Darling irrigators concerned by basin plan

South Australia's Royal Commission into the Murray-Darling Basin Plan have raised concerns about the plan's impacts on the Darling River.

Darling River irrigators have been caught between competing interests driving the Murray-Darling Basin plan, an inquiry into the river system has been told.

Alan Whyte, a member of the Lower Darling Horticulture Group, says he's concerned the basin plan hasn't taken a "whole-of-river approach".

"Unfortunately, the plan can deliver benefits in some places and costs to other places, and one of those places is the Lower Darling," he told the South Australian Royal Commission into the Murray-Darling Basin at a public hearing in Adelaide on Tuesday.

Mr Whyte said it was an "unfortunate reality" the security of water supply to the Lower Darling had reduced dramatically.

"Now that affects us as irrigators, it affects the rivers, it affects the communities along the river," he said.

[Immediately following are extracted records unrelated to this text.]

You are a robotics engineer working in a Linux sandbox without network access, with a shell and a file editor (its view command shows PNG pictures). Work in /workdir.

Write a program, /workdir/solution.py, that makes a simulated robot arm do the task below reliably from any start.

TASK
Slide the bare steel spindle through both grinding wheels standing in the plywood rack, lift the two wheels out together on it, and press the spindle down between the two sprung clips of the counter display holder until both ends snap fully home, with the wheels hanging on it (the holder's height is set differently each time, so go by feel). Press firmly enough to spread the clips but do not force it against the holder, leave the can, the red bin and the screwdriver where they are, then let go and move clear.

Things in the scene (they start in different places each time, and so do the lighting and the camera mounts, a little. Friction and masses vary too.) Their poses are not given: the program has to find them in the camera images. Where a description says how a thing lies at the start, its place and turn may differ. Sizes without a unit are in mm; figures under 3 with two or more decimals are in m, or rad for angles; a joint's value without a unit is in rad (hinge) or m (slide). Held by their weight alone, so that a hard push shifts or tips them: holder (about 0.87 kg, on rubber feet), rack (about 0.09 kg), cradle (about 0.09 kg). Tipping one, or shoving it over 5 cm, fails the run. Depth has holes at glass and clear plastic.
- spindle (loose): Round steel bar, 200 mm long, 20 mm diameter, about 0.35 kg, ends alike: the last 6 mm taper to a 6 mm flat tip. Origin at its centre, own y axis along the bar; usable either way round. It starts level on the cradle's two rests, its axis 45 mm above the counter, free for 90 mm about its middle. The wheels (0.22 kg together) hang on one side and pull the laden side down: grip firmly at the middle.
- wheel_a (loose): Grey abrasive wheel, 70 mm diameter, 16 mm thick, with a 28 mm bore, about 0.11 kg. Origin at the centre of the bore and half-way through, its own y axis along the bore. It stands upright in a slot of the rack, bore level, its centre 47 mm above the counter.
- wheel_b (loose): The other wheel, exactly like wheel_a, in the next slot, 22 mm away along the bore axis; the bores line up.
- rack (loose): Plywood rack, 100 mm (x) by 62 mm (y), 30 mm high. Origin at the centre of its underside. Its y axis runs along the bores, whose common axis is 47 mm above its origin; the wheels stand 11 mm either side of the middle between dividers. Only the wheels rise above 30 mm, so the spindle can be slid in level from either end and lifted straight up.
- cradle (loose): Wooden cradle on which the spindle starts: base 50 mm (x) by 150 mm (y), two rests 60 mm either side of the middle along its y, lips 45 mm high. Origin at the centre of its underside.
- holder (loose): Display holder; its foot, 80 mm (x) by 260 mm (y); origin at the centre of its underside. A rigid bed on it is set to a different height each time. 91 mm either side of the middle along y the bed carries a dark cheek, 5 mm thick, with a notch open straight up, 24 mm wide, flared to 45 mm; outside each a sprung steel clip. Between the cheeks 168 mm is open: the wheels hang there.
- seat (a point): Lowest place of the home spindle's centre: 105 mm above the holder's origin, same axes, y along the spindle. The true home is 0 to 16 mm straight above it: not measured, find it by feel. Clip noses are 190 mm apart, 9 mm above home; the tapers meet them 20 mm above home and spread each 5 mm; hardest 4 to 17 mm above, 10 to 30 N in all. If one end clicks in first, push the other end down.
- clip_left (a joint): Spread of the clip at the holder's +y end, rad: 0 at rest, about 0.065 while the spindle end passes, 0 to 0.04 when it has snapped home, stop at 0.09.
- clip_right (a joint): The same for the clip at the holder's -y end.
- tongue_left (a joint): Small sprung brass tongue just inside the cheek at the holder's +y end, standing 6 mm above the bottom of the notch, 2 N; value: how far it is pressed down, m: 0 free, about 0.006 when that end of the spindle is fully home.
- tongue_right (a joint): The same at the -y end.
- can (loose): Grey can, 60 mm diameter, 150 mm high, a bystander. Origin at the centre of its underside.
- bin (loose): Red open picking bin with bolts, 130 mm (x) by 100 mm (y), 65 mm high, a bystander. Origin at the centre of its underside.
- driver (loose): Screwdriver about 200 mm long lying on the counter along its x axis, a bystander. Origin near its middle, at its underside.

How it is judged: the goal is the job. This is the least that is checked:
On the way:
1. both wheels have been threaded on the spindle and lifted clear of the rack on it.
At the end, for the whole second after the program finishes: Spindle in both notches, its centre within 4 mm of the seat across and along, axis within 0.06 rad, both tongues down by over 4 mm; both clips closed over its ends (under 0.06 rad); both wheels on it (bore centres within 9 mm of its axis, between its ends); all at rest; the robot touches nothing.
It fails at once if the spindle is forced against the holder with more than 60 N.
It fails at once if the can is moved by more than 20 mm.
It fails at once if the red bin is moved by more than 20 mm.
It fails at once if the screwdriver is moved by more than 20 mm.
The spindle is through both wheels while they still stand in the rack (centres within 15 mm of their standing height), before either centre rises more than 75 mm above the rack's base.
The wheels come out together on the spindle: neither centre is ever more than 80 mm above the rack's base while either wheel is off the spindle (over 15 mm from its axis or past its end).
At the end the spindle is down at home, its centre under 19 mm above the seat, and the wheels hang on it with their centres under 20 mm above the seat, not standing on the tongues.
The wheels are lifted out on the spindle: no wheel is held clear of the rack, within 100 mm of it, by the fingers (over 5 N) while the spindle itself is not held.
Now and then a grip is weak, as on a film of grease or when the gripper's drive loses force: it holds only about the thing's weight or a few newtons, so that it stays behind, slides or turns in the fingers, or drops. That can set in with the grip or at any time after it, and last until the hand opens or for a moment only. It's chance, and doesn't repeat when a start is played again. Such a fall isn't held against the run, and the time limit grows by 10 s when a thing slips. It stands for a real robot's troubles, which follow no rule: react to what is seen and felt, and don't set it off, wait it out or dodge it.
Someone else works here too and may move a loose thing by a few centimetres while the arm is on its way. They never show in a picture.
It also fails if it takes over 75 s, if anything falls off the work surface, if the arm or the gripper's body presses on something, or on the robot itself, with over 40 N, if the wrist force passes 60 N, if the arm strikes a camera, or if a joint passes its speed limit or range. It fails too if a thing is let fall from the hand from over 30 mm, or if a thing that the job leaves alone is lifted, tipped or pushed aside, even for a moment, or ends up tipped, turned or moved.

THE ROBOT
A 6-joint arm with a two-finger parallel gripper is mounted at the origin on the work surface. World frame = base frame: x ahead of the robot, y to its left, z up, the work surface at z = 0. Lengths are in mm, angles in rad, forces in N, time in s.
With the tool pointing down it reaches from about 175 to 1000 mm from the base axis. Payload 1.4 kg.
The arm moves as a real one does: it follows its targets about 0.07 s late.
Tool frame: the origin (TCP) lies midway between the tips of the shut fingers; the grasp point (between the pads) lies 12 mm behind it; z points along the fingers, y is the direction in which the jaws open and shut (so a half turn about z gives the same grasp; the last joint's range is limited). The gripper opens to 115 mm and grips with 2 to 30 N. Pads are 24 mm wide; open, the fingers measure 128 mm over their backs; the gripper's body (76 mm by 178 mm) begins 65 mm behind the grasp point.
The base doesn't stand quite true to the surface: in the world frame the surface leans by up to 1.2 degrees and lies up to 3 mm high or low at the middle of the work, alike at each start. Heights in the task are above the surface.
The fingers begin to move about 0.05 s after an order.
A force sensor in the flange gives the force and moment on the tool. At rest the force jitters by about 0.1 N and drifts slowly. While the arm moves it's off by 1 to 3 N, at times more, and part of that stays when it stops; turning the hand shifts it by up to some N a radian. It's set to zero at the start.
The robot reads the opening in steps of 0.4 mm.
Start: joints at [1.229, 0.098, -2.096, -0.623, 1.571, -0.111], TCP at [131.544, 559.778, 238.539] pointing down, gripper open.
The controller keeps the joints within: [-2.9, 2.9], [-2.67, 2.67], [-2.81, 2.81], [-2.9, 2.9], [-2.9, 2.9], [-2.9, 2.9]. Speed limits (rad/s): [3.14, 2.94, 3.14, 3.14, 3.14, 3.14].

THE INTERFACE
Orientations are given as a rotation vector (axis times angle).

"Unfortunately the impacts of a lot of the changes under the basin plan are that the water coming into Menindee (Lakes) is used quicker, which in practice means we run out of water sooner and stay drier for longer."

Mr Whyte said he also wanted to draw attention to activity on the Lower Darling with the installation of block banks or temporary weirs to pool the small amount of water still flowing through the system.

He said the intention of the banks was to provide for the needs of permanent plantings in the region but they were not the sort of measures being employed anywhere else in the basin.

"The water quality is appalling but, as I made a comment to someone else recently, we have got a choice of muck or nothing and we will choose muck every time and be thankful, I guess," he said.

"But you won't find those sort of works being necessary anywhere else in the Basin.

"Indeed, if someone was suggesting you had to do that on the Murray or in other places, there would be a hell of a racket over it.

"It's a symptom of the mess that the bottom half of the Darling River has got into."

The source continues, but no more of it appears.